COVID-19 has changed the way we do pretty much everything, and education hasn’t been excluded. The education system has been forced to undergo massive changes in response to the pandemic, with many public school systems essentially being forced to adopt a work-from-home model overnight in the early weeks of 2020. Higher education has also seen many changes, with campuses closing their doors and offering online classes instead of in-person learning.
While it’s not clear how effective or ineffective these efforts have been yet, what is clear is that online learning might have a solid place in the future of education. It’s less costly, more accessible (in some cases), and has had some positive results across the country. But how do you quantify the success of online education and its place in the future? What are we looking for?
Let’s dive into how online learning has changed since the pandemic, where it’s at now, and where it might be in the next decade or so.
The Old Model
Distance learning might seem like a new concept with tools like Zoom and other conferencing services, but, in fact, it’s older than that. Distance learning dates back to the formation of the Post Office, where long-distance communication became a viable and dependable option for the average person. In 1858, the University of London became the first institution of its kind to offer an External Programme, which would pave the way for future distance learning.
In 2009, President Barack Obama made a significant contribution (around $500 million) in federal funds for the formation and expansion of online learning programs. What does all of this tell us? Simply this: online learning is a viable option, and, when it’s done right, it works well. Plenty of working parents, busy professionals, and everyday people have completed education programs online and earned real degrees in their spare time. With online learning, you can earn a pharmacy technician certification or other entry-level certification in as little as 10-12 months!
Online learning offers a number of benefits, such as the flexibility and convenience of taking courses when you want. For example, adults who work may take online or distance courses to earn their degree or develop skills for their job.A Bachelor’s degree in Engineering provides students with the fundamental training necessary for an engineering career.
The COVID-19 Response
The COVID-19 pandemic crept up on the US, and, unfortunately, the country just wasn’t prepared for what was coming. As of February of 2021, around 500,000 people have died from the virus, and while vaccines are being administered across the country and the world, life as we know it has been significantly changed.
One of the things that changed the most was how we viewed and participated in education.
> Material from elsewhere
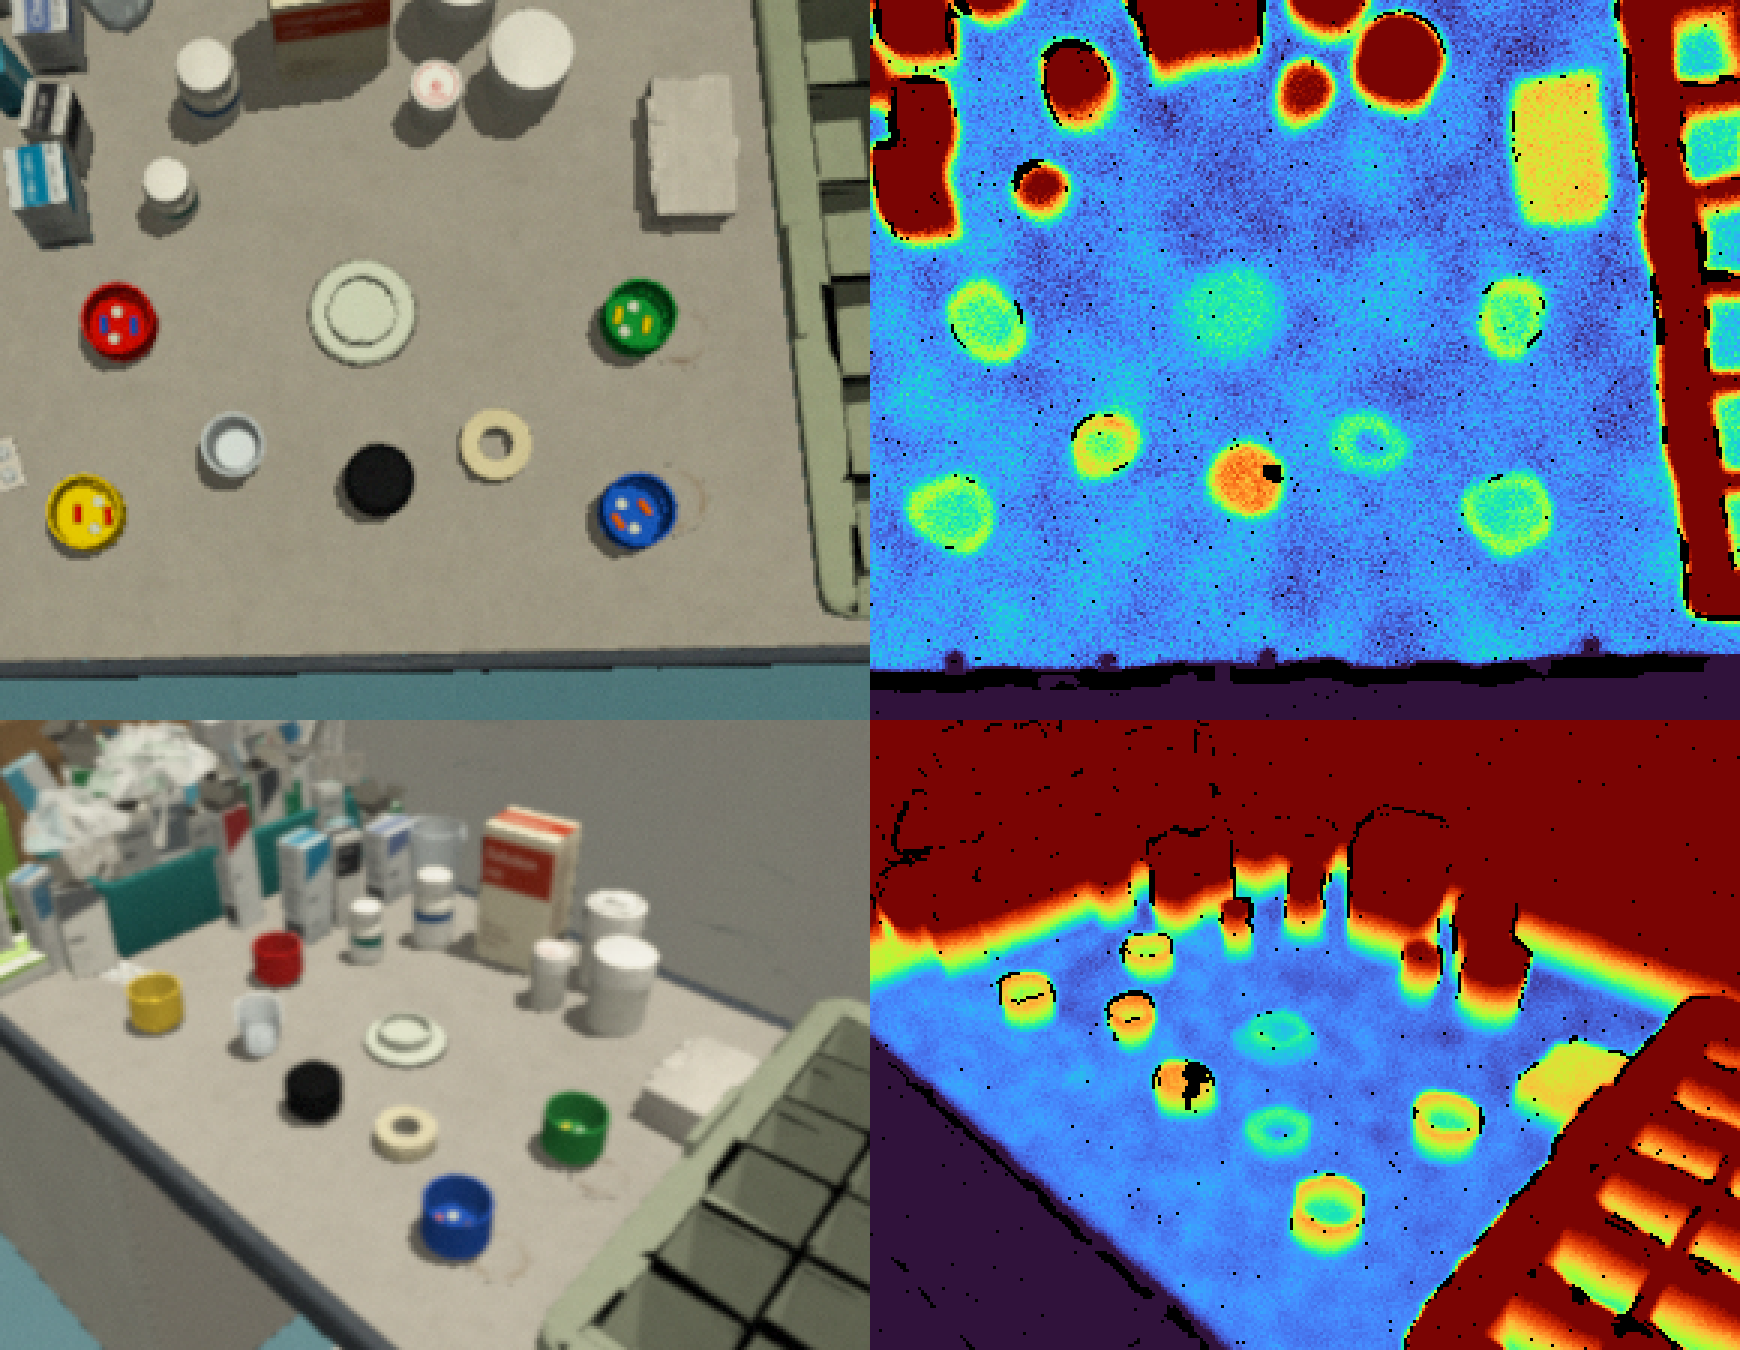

Public and private schools sent students home, and while the transition was quick, the results were mixed for the remainder of the 2019-2020 school year. Many schools found that students were either performing in a similar way to physical learning, while others found a drop in both attendance and participation.
However, the data shows us that the 2020-2021 school year has seen a significant improvement. It was simply a matter of adjusting to new changes, and students across the country have seemingly adapted just fine.
What Does This Mean For The Future?
So, is online learning the future of education? It’s unlikely that we’ll see massive adoption of online-only programs, but it’s clear that our current programs won’t just go away once the pandemic settles down. Online learning is a flexible, often more accessible option for students of all ages. There’s also been an increase in the number of programs available online in recent years, so the options are ever-expanding at both college and k-12 levels. The big reason we’ll likely see more online learning in the future is cost.
Costs Of Physical and Online Learning
Overall, online learning is a more affordable alternative for prospective college students. With the cost of higher learning doubling since the 1980s, it’s no wonder the average college student is looking for a more affordable alternative. It’s not that the quality of education has risen, or that things just became more expensive. Rather, college has become more of a privileged opportunity than an accessible means of improving one’s standing in the world.
The cost of higher education online is significantly cheaper than in-person learning, causing many students even before the pandemic to make the switch.
Let’s not forget that our public education system has taken massive funding cuts in the last 20 years, and the federal budget in 2017 spent only 2% of its total budget on major educational programs. Even as costs have risen, enrollment in colleges and other educational institutions continues to rise.
The Bottom Line
Education is a priority for millions of Americans, but as prices continue to soar, many prospective students will be looking into online education as a viable and affordable alternative to traditional schooling. College costs have skyrocketed since the 1980s, but online programs are often more affordable. Since online colleges don’t have to cover the costs of physical buildings, maintenance, utilities, and more, they can generally offer a more affordable education package. The bottom line? Online education might just be the future of learning.